There is something to be said about the lost and found things in places that have been visited by suffering, collapse, war, and persecution. Streets crumble, sewer lines rot in entropy, the art of engineering and science regress, but certain things still survive, hibernating with a dangerous slow rhythm, waiting for people to use them again.

The track reminds me of a story one pilot had recounted to me. It was of a plane graveyard in Cote D’Ivoire. Sunbleached fuselages of old fighter jets littered the capital city airport, and occasionally some enterprising Africans would try and collect parts from them. One unlucky African managed to climb into a cockpit seat, and while fiddling with getting it out, activated the Soviet ejection device, designed to survive and work through years of misuse. It worked perfectly, save for the hangar roof situated over the airplane. He was found the next morning, hanging from the ceiling like a piece of modern art, and although I’m unsure, I still like to picture the ejection seat hanging with him, as if to say “I WORK! SEE!”. A gory poetic statement.
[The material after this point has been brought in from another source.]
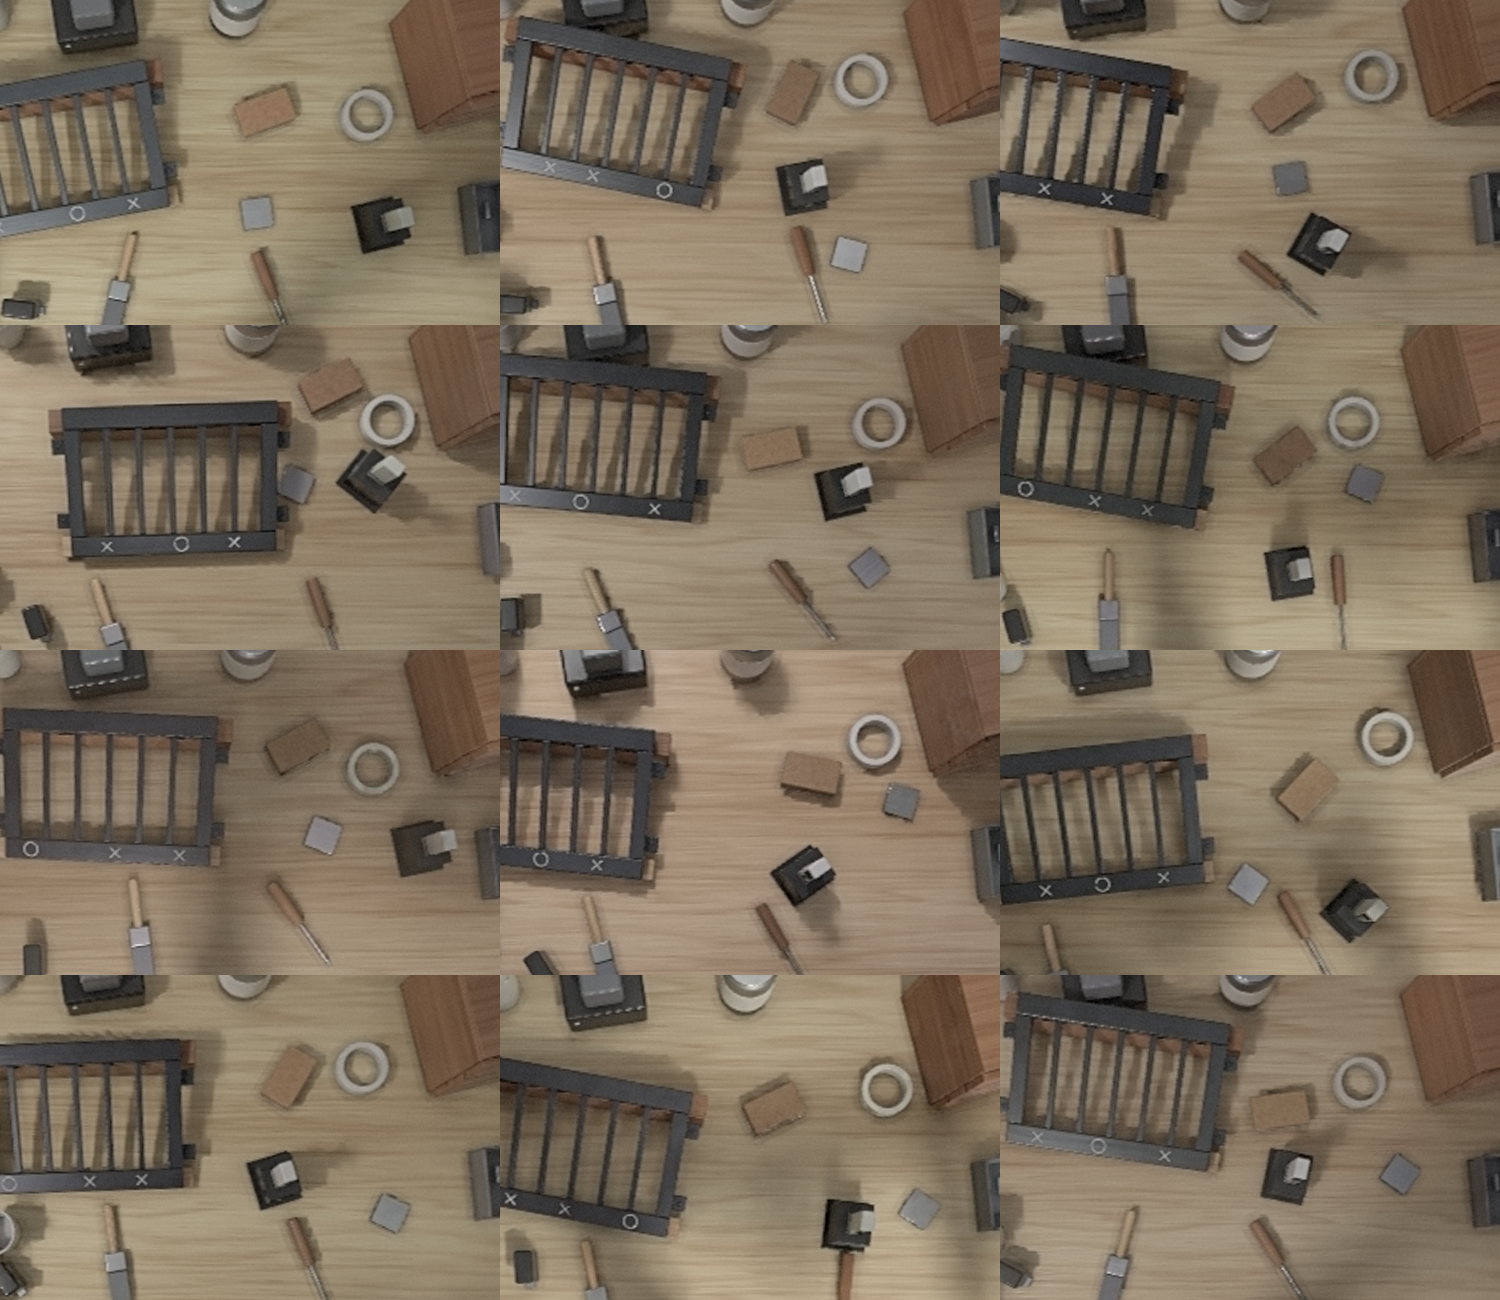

When they were finally ready, we headed off to the go-kart starting line, stumbling and laughing like drunks, which of course, we were. We drank with conviction, and we were ready to cause shit. By the sixth lap, the track so carefully constructed to replicate a professional racing circuit were completely ignored, and we smashed the go-karts into each other with inebriated glee. Fuck the consequences. There were none. This is Africa!
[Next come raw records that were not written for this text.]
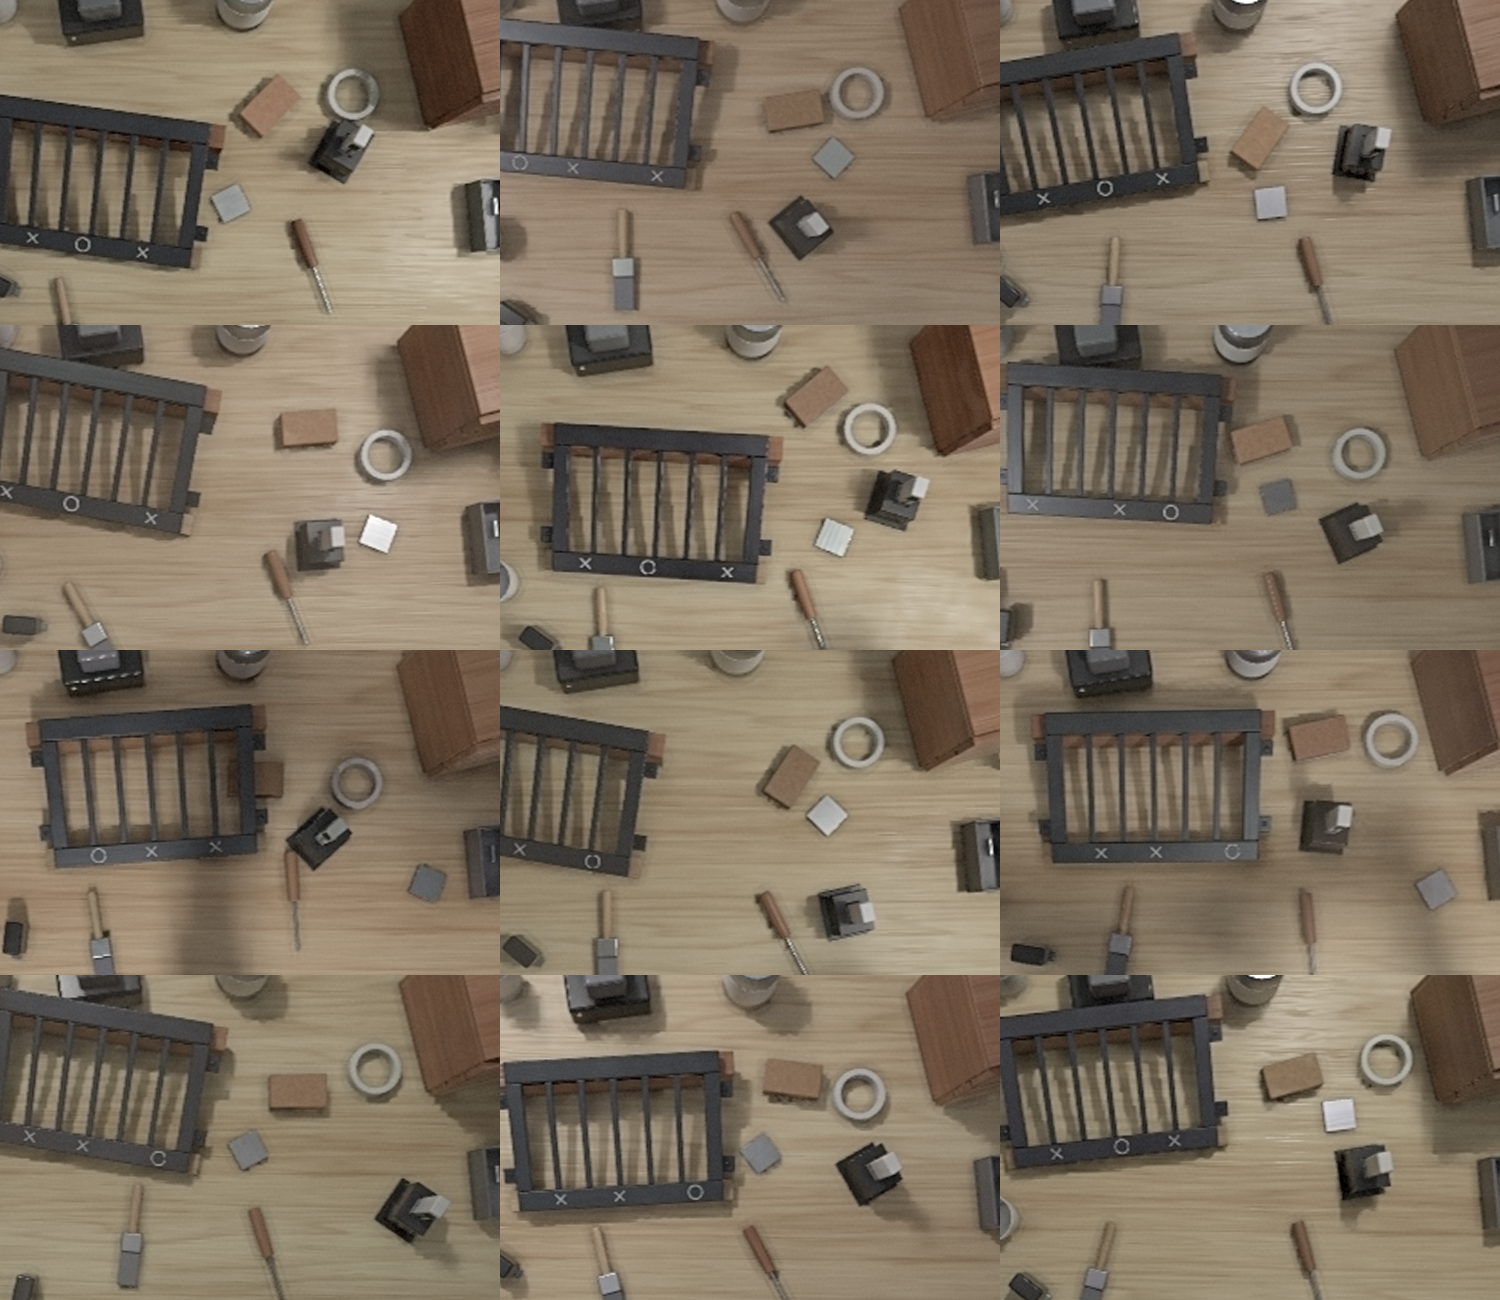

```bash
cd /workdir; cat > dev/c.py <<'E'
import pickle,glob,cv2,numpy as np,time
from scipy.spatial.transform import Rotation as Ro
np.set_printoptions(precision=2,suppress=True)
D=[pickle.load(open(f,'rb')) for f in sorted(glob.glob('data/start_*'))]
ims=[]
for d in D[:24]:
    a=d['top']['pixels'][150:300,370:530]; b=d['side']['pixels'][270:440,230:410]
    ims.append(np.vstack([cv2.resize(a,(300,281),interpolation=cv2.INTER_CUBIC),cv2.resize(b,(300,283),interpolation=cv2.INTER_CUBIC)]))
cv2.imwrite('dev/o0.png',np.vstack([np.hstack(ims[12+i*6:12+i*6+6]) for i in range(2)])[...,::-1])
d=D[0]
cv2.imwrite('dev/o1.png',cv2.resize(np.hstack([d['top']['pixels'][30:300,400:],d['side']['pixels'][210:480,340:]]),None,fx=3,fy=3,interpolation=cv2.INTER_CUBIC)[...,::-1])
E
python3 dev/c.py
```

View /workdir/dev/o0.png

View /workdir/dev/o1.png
By the second time around the owner of the track, looking at us with disbelief, anger, and sorrow, finally called us in. We paid a little extra, a little sorry about the mess, and left him with his damaged goods, like lame horses who need to be put down.

This insanity is par for the course, whether it be enjoying a beer on a golf course as stray bullets fly by the clubhouse, or whether it’s destroying some proud man’s go-karts, painstakingly put together only to be destroyed and disrespected by the very people he probably thought would appreciate it the most. It’s a sad and maddening concept. It makes me wonder whether our belief in what Africa is just overpowers any progress. I reflect on the ebb and flow of simple things like basic entertainment, and wonder how much apathy it takes from us to ruin good little things hidden in the world.

It also makes me wonder if I should open up a theme park in Kabul. Now THAT would be entertaining.